On 7 Sep 2010, at 10:30, Justin Hayes wrote:

> Tried Centos last night, and no difference at all.
> 
> -------------------------------------------------
> Justin Hayes
> OpenBet Support Manager
> justin.ha...@openbet.com
> 
> On 6 Sep 2010, at 20:49, Justin Hayes wrote:
> 
>> Hi Ruslan,
>> 
>> Sorry looks like I shrunk the image too much. The thing I find odd is that 
>> there are others with similar hardware who don't get the problem. It'll be 
>> great if 3.10 fixes it for me, but I'd love to get to the bottom of it 
>> first. I'm pretty much positive it's not a DB issue, as I've tried different 
>> sizes of DB, tried postgres AND mysql etc. I don't think it's apache as I've 
>> tried the built in webserver with RT and no change there either.
>> 
>> Currently trying to install RT on Centos given that Roy (who has kindly been 
>> helping me with details of his own setup) appears to have none of the same 
>> problems on that OS. Perhaps perl is just slow on the 64bit ubuntu we've 
>> currently got live.
>> 
>> No idea if it's going to have any effect though :(
>> 
>> Justin
>> 
>> -------------------------------------------------
>> Justin Hayes
>> OpenBet Support Manager
>> justin.ha...@openbet.com
>> 
>> On 6 Sep 2010, at 18:37, Ruslan Zakirov wrote:
>> 
>>> Justin.
>>> 
>>> First of all, I can not read from the chart, but anyway history rendering 
>>> has been worked on in a new code branch.
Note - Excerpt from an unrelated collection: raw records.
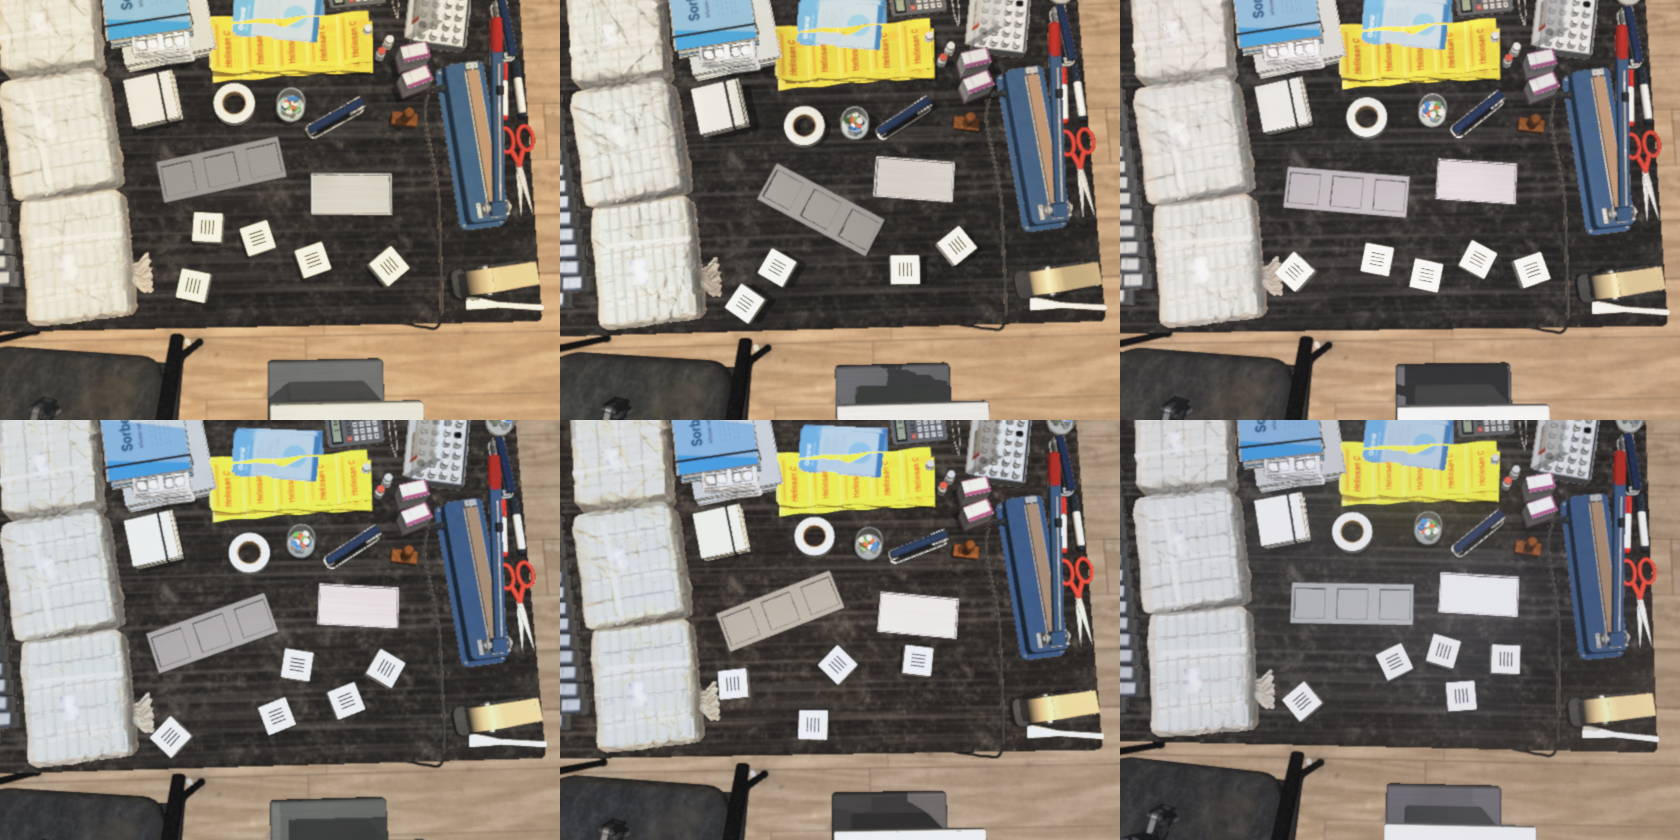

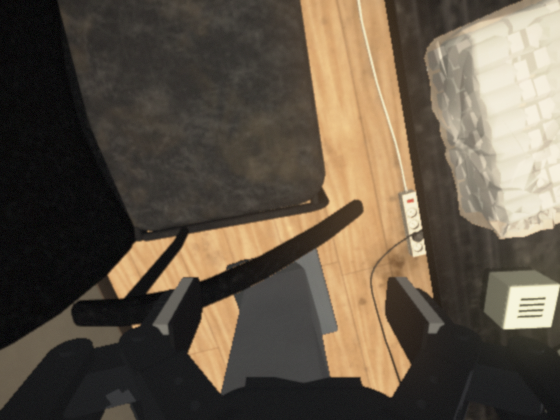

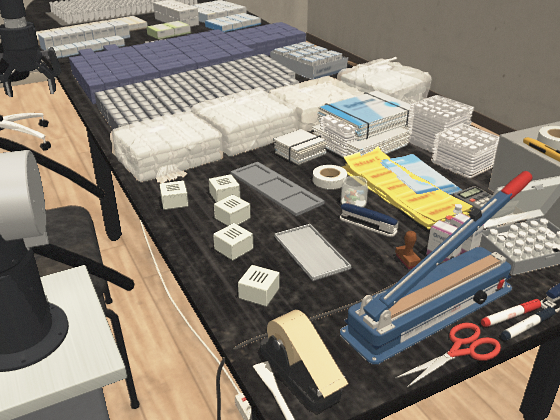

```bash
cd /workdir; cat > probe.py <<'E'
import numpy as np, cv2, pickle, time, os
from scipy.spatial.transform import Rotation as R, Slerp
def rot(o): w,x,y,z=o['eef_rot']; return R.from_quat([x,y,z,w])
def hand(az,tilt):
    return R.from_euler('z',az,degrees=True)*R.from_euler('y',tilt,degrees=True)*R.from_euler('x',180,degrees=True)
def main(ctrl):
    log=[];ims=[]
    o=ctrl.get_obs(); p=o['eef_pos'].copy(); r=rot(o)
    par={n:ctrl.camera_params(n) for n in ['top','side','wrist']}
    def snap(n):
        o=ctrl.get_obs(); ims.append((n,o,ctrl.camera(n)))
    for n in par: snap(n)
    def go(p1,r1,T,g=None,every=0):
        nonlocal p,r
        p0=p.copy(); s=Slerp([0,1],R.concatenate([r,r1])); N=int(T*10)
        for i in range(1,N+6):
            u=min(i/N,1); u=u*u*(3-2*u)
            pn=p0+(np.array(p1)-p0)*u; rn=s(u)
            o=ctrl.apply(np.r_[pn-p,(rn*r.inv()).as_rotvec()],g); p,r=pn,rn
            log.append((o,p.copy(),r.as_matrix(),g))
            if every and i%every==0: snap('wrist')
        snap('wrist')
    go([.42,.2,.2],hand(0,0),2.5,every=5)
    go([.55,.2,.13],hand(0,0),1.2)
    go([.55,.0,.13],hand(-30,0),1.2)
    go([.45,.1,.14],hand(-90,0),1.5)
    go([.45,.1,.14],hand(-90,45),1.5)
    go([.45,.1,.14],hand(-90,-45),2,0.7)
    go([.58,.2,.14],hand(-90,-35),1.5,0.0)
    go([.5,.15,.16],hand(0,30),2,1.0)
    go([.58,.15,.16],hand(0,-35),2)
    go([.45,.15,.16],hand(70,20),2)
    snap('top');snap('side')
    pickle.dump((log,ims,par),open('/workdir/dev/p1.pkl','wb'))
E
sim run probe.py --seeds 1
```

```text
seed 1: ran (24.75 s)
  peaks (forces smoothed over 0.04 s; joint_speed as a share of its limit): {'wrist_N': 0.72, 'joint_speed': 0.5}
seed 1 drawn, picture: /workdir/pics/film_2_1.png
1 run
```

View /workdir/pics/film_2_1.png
Probably this code will be part of 
>>> RT 3.10. Code at the moment is unstable, but eventually it wil be faster 
>>> then the current version. 
>>> 
>>> On Mon, Sep 6, 2010 at 8:56 PM, Justin Hayes <justin.ha...@openbet.com> 
>>> wrote:
>>> So far we've tried installing RT on different hardware, both 32 and 64bit 
>>> versions of linux. RT is still very slow for long tickets. All the time is 
>>> taken up by the perl/apache process maxing out a core of CPU.
>>> 
>>> We've even gone as far as trying to profile the code. We came up with this 
>>> graph of where the time was going:
>>> 
>>> <TIMING.png>
>>> We then tried to go further into those functions but can't find a single 
>>> smoking gun call that is taking all the time.
>>> 
>>> For example in a ticket that takes 22s to render approx 5 secs goes on 
>>> these 2 lines:
>>> 
>>> File: Ticket/Elements/ShowHistory line: 100-103 version 3.8.8
>>> 
>>>     my @trans_attachments = grep { $_->TransactionId == $Transaction->Id } 
>>> @attachments;
>>> 
>>>     grep { ($_->TransactionId == $Transaction->Id ) && 
>>> ($trans_content->{$_->Id} = $_)  } @attachment_content;
>>> 
>>> Both are greps. Does this imply that perl itself is just slow?
>>> 
>>> IF so why would our perl be slow compared to other people's? We've tried 
>>> compiling it from source and that made no difference.
>>> 
>>> ATM we're at a bit of a loss....
>>> 
>>> Justin
>>> 
>>> -------------------------------------------------
>>> Justin Hayes
>>> OpenBet Support Manager
>>> justin.ha...@openbet.com
>>> 
>>> On 1 Jul 2010, at 11:51, Raed El-Hames wrote:
>>> 
>>>> Justin,
>>>>  
>>>> Do you use Transaction custom fields, if you do n’t ; try and comment out 
>>>> lines 70,71,72 from html/Ticket/Elements/ShowTransaction
>>>> % if ( $Transaction->CustomFieldValues->Count ) {
>>>>       <& /Elements/ShowCustomFields, Object => $Transaction &>
>>>> % }
>>>> See if that improves things for you.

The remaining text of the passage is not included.